3 min read Last Updated : Apr 10 2022 | 10:54 PM IST
The Criminal Procedure (Identification) Bill, 2022, passed by Parliament last week, is an intrusive and dangerous piece of legislation. It erodes the fundamental rights of citizens and probably violates several of them.
It violates the right to privacy (Article 19) since it envisages the unregulated and, in some cases, forcible collection of personal data, including biometric and genetic data. It also violates the right to silence and avoid self-incrimination, as defined under Article 20. It violates Article 21, which protects “bodily integrity and dignity”, since it involves forcible (in some cases) and intrusive measures such as scans of the iris and retina.

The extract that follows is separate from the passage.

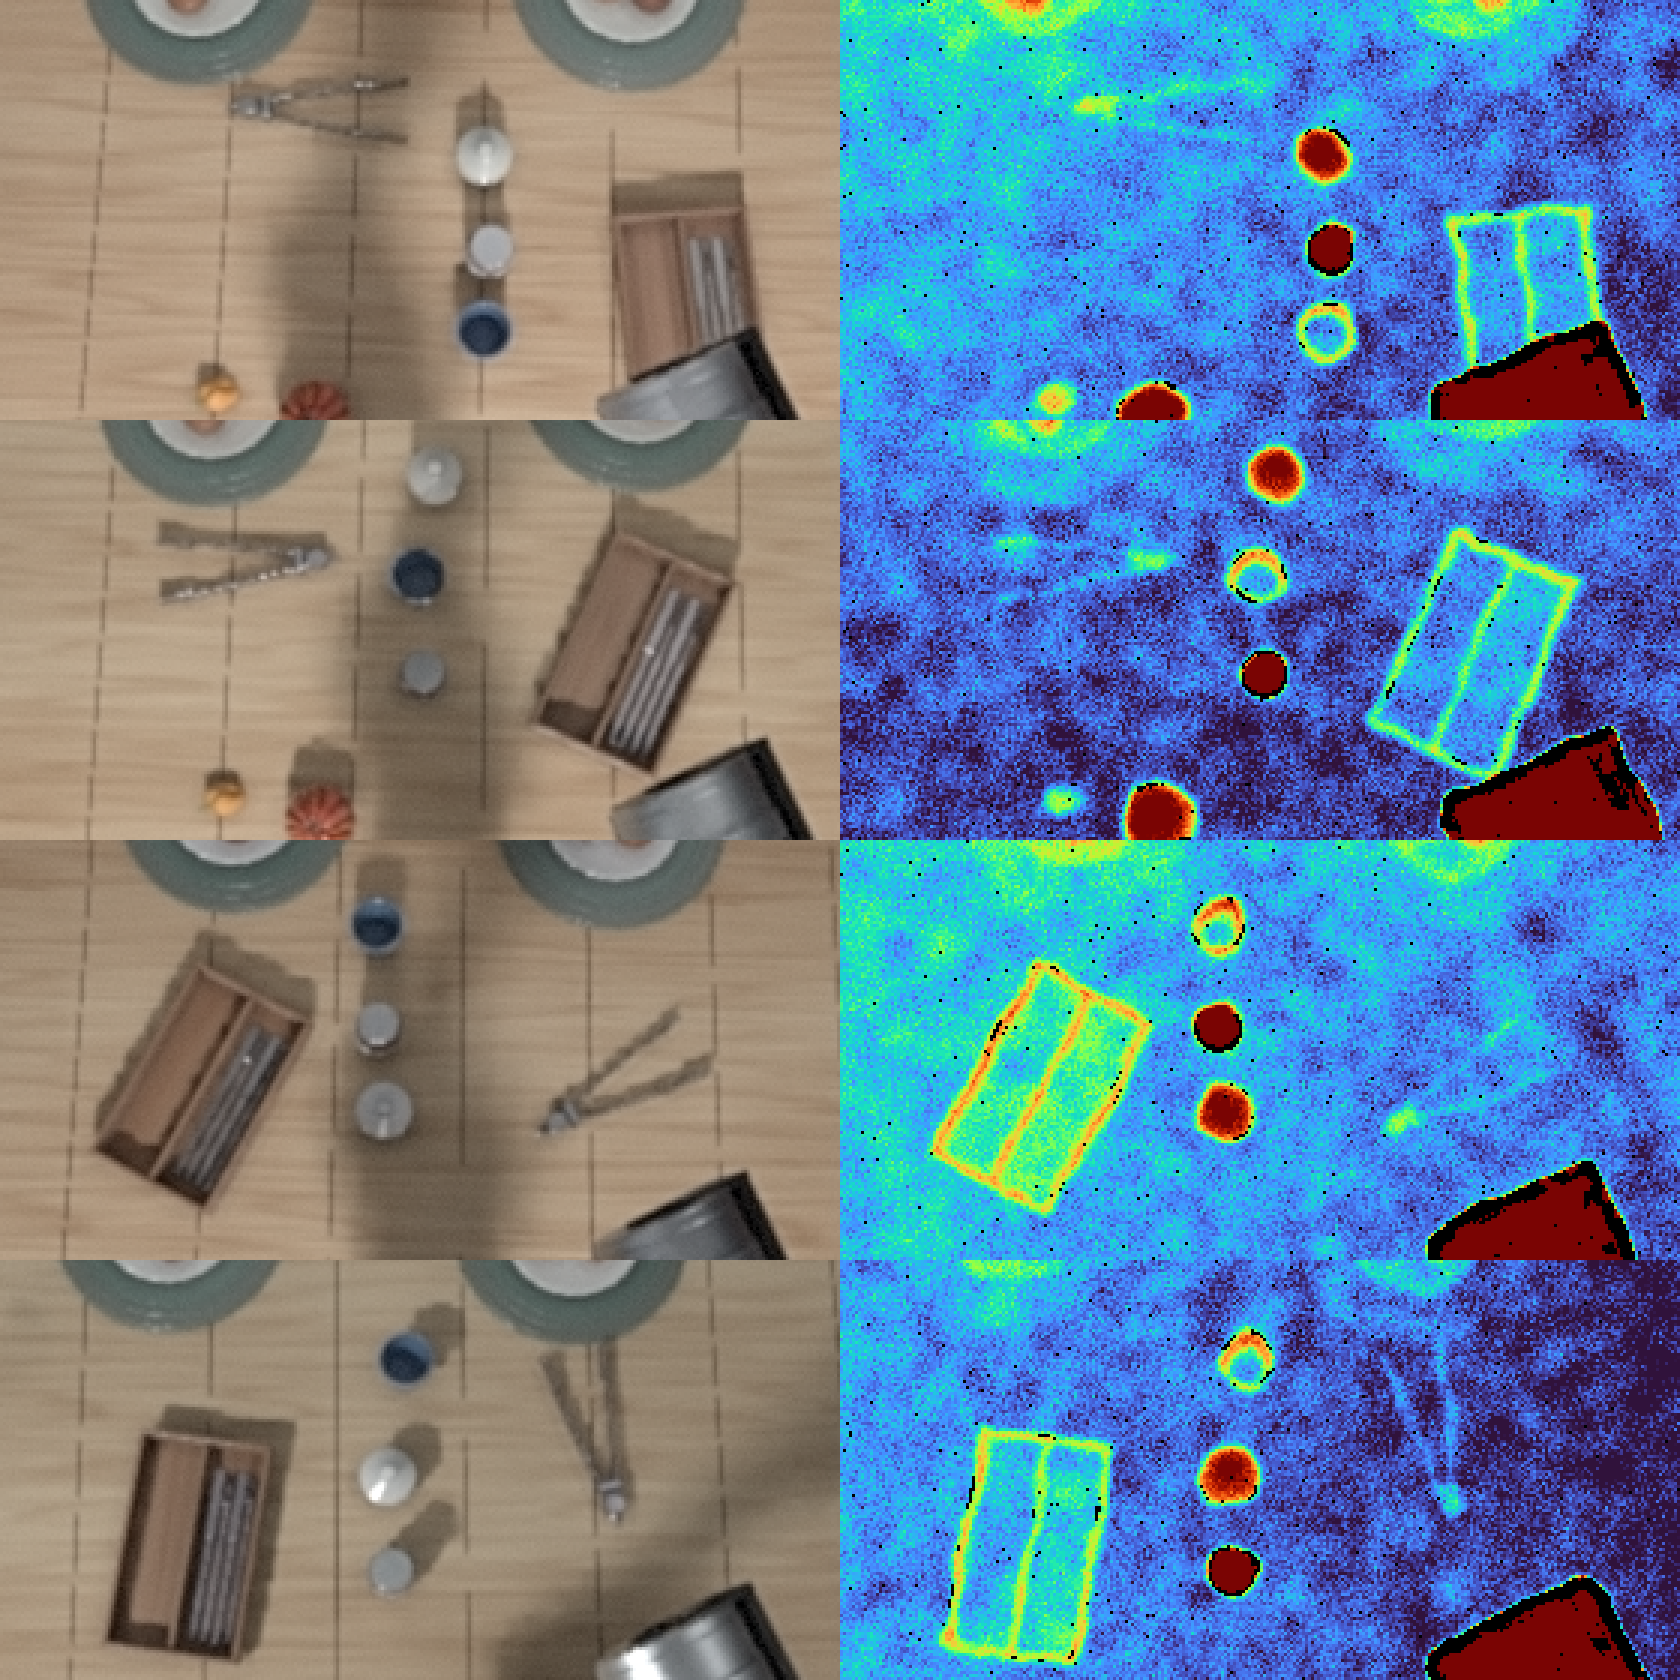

The Act is also vaguely drafted. It doesn’t define the term “measurements”, which is used to describe the collection of various data, to be held for 75 years. It offers sweeping discretionary powers to lower-level government functionaries to collect data even in cases of preventive detention (often applied to political detainees and civil rights activists who are not accused of crimes), and also from a wide category of criminal undertrials, including those accused of both minor and major offences.
Taken together, this could easily lead to the profiling of any individuals the government is targeting. The data is to be held in a central repository and the National Crime Records Bureau may share and disseminate it with “any law enforcement agency” with the catch-all phrase “investigation and prosecution of crime” as the purpose. This is too broad and violates the concept of “purpose limitation”, where personal data may be used only for a defined, specific purpose.
The Bill was passed without consultation. There was no review by a Standing Parliamentary Committee, and the draft was not published for public comments and feedback. These procedures offer a chance for course correction. The bypassing of these procedures is especially worrying since this legislation affects every citizen.
It is hard to conceive of any model legislation that would protect personal data and DNA data and not conflict with the sweeping provisions of this Criminal Procedure Bill.
But this is being legislated at a time when there is still no personal data protection law, nor is there legislation governing the collection, use and storage of DNA since the DNA Technology Regulation Bill has not been introduced. Hence there are no safeguards to limit the scope of this Act.
It was argued in Parliament that the Act violates multiple Articles of the Constitution. Overall it conflicts with the critical principle laid down in Kesavananda Bharati vs Union of India that no legislation can change the basic structure of the Constitution.
The new law is also much more intrusive than the 1920 legislation — the Identification of Prisoners Act — it replaces. Under the term “measurements” any police officer of the rank of head constable upwards may take retina scans, iris scans, fingerprints, palm prints, footprints, physical and biological samples and “behavioural attributes”, including signatures and handwriting. Even in discretionary cases, an executive magistrate can order collecting personal data and empower officials to take it by force. Refusals to allow collection could lead to charges under interfering with a public official in the execution of duty.
Since this has been passed by Parliament, it could either be held up if the President returns it for reflection or if it is challenged in the Supreme Court.